Under the hood lurks a 3.6 liter V6 that produces 275 hp and 251 lb-ft of torque on regular unleaded gas. GM's new six-speed automatic transmission is the only option, and it's a good one. You get smooth shifts, quiet operation and really refined performance -- nice. My test vehicle had all-wheel drive, and there's also a front-wheel drive version available.

When you head out on that road trip, you can load up 1443 lbs of passengers and cargo. If you carry seven passengers, make sure they don't average over 200 lbs each; with eight passengers, they have to be under 180. Maybe that's not an issue in your family -- it is in mine. You can even tow up to 4500 lbs with your Outlook (though I wouldn't advise it if you're carrying a full load of 200 pounders). There's room for 19.7 cubic feet of luggage behind the third row, 68.9 cubic feet with the third row folded and 116.9 cubic feet with second and third rows folded.

Journey's End

Different than Enclave and Acadia, but still the same.

Photo © Jason Fogelson
I got a mild case of sticker shock when I saw the price of my test vehicle -- over $38,000 for a Saturn? -- but it was a top-of-the-line, loaded version with leather ($1,275), a convenience package ($1,045), advanced audio ($510), a trailering package ($425) and other options.

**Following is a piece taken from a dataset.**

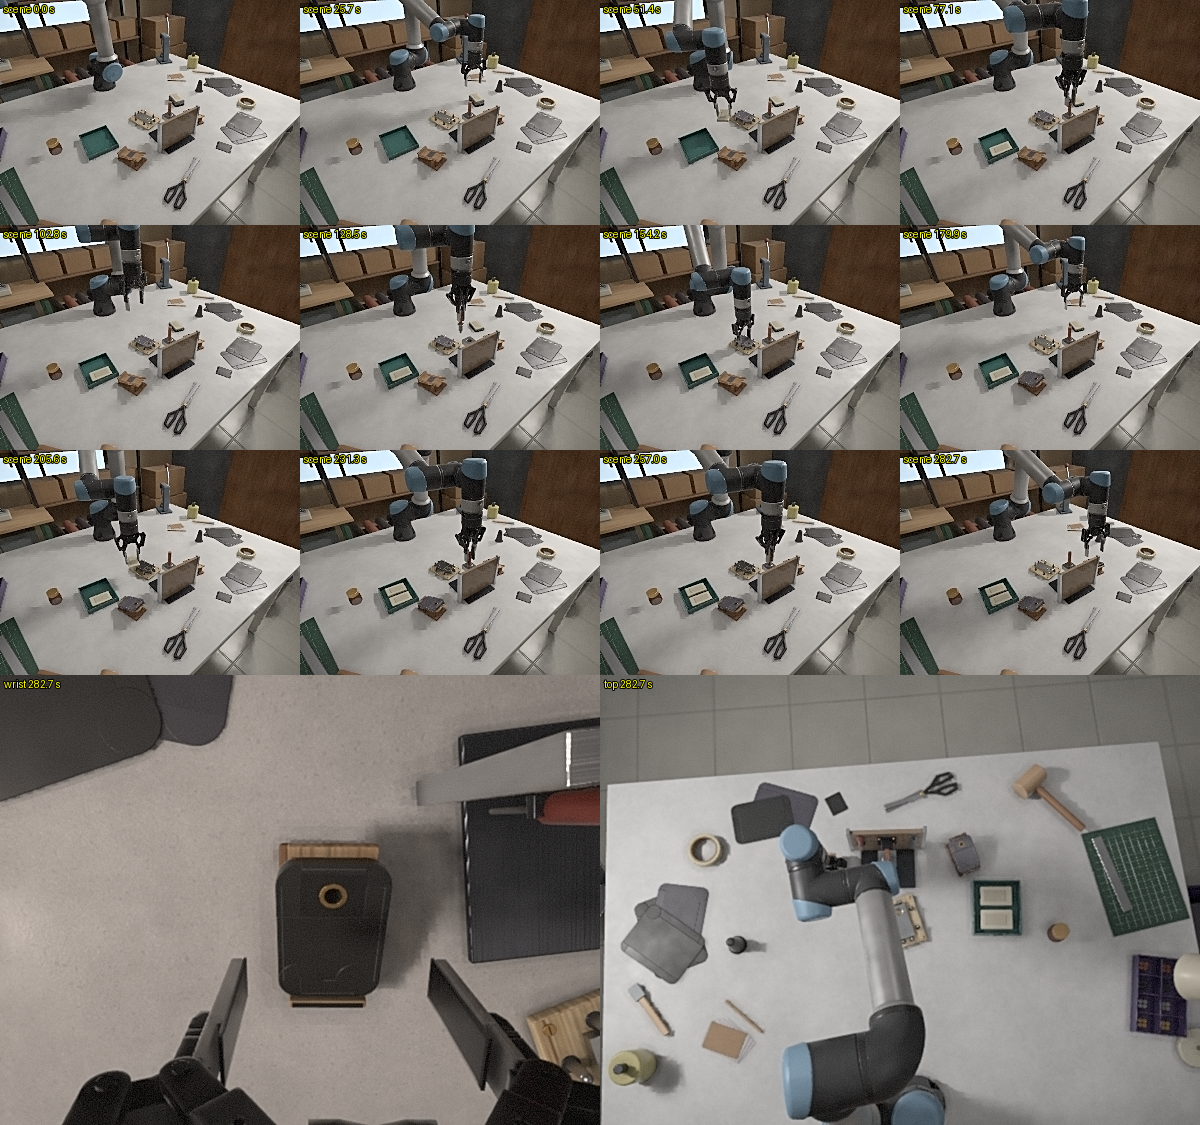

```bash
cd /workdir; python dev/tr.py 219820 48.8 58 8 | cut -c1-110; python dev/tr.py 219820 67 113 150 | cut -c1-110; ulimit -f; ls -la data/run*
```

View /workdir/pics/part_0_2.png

The base XE model with front-wheel drive starts at $27,990 ($4,300 less than the AWD XR), so I might have to start building my Outlook on that foundation, and live without a few luxuries so that I could afford the navigation system. I would also look at the GMC Acadia (starting at $29,495) and Buick Enclave (starting at $32,790), and see if I was willing to pony up more bucks for snazzier styling on the same platform.

I'd also look at the competition. There's the excellent Honda Pilot and the superb Toyota Highlander (which has the advantage of an available hybrid powerplant). The Ford Freestyle and Chrysler Pacifica are stylish family haulers, and the Mazda CX-9 is a slightly sportier solution to the equation. If I really needed all that space, I might consider a full-sized SUV like the Chevy Suburban or Toyota Sequoia. I might even (gasp) look at minivans, like the Toyota Sienna and Nissan Quest. Yes, there is still a place in this world for the minivan.

When faced with global competition, I think GM is taking a wise tack and making sure that they're on solid ground on the home front. The Saturn Outlook is obviously a vehicle designed for American tastes, needs and roads. If it suits your needs, it is a smartly designed and engineered vehicle that will certainly be up to the task.